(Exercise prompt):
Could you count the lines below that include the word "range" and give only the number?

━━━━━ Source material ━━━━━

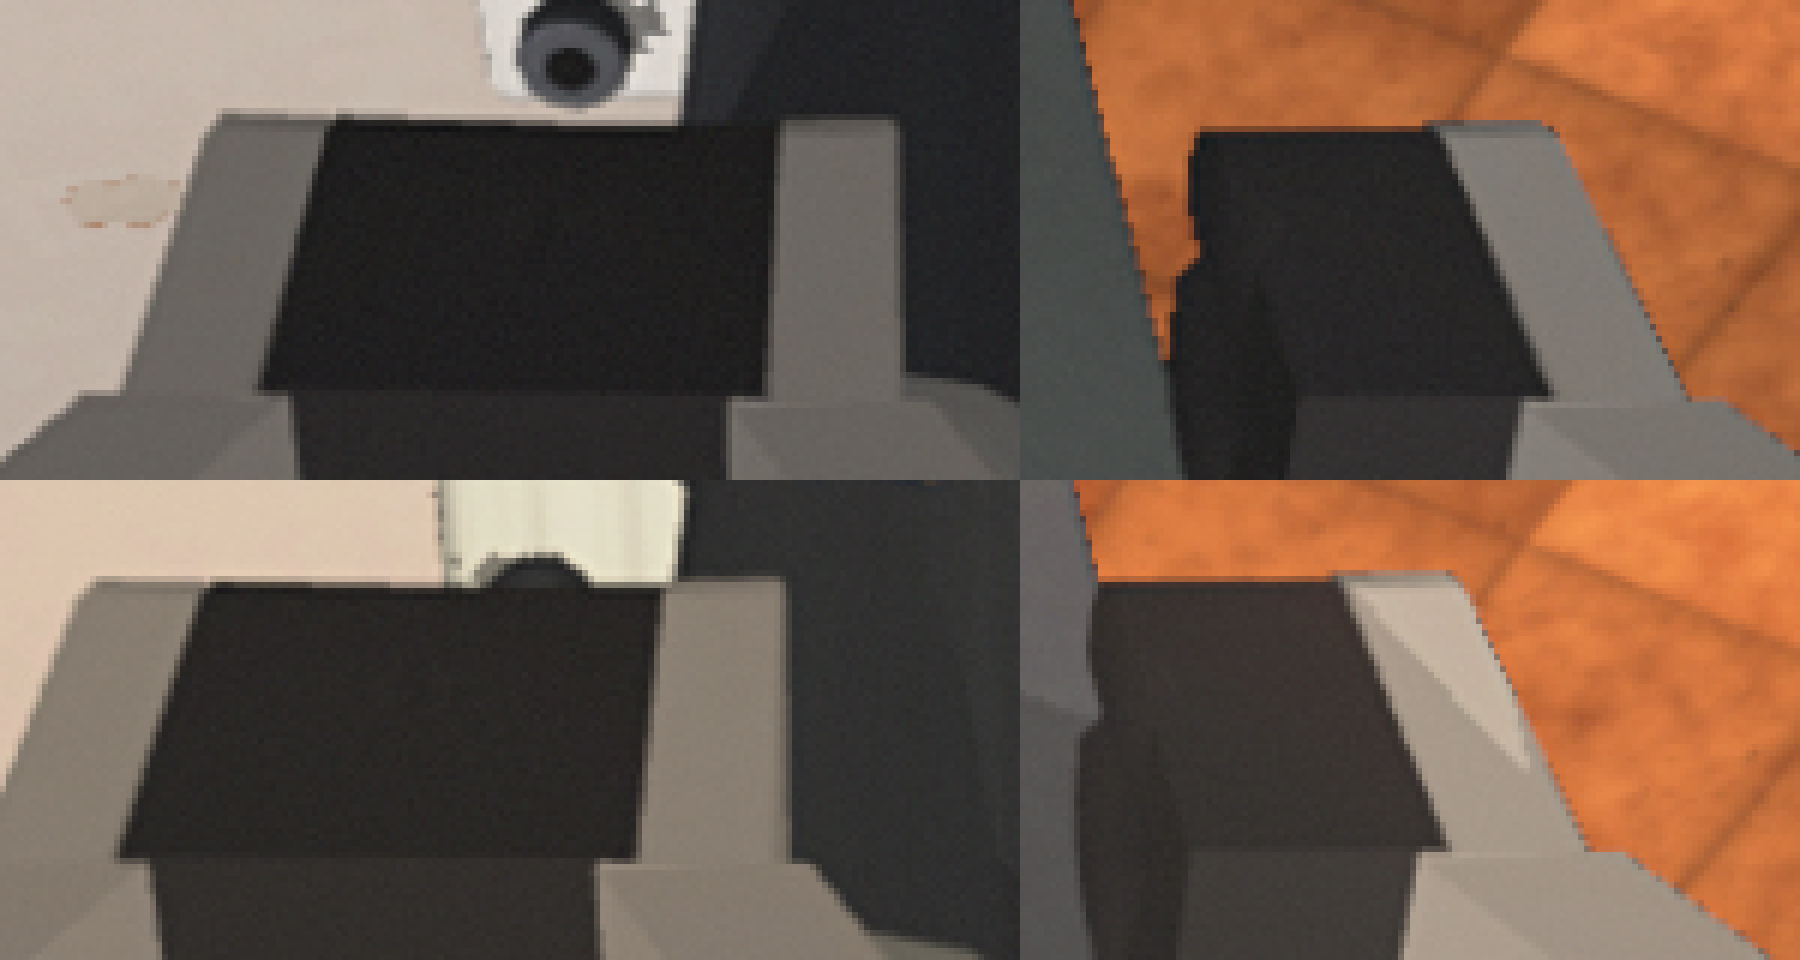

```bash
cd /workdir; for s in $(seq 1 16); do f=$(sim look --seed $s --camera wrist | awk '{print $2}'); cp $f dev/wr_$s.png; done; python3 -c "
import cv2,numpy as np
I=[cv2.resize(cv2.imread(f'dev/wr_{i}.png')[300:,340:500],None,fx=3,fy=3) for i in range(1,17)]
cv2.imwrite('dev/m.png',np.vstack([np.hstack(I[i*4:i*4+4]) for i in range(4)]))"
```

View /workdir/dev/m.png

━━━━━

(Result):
2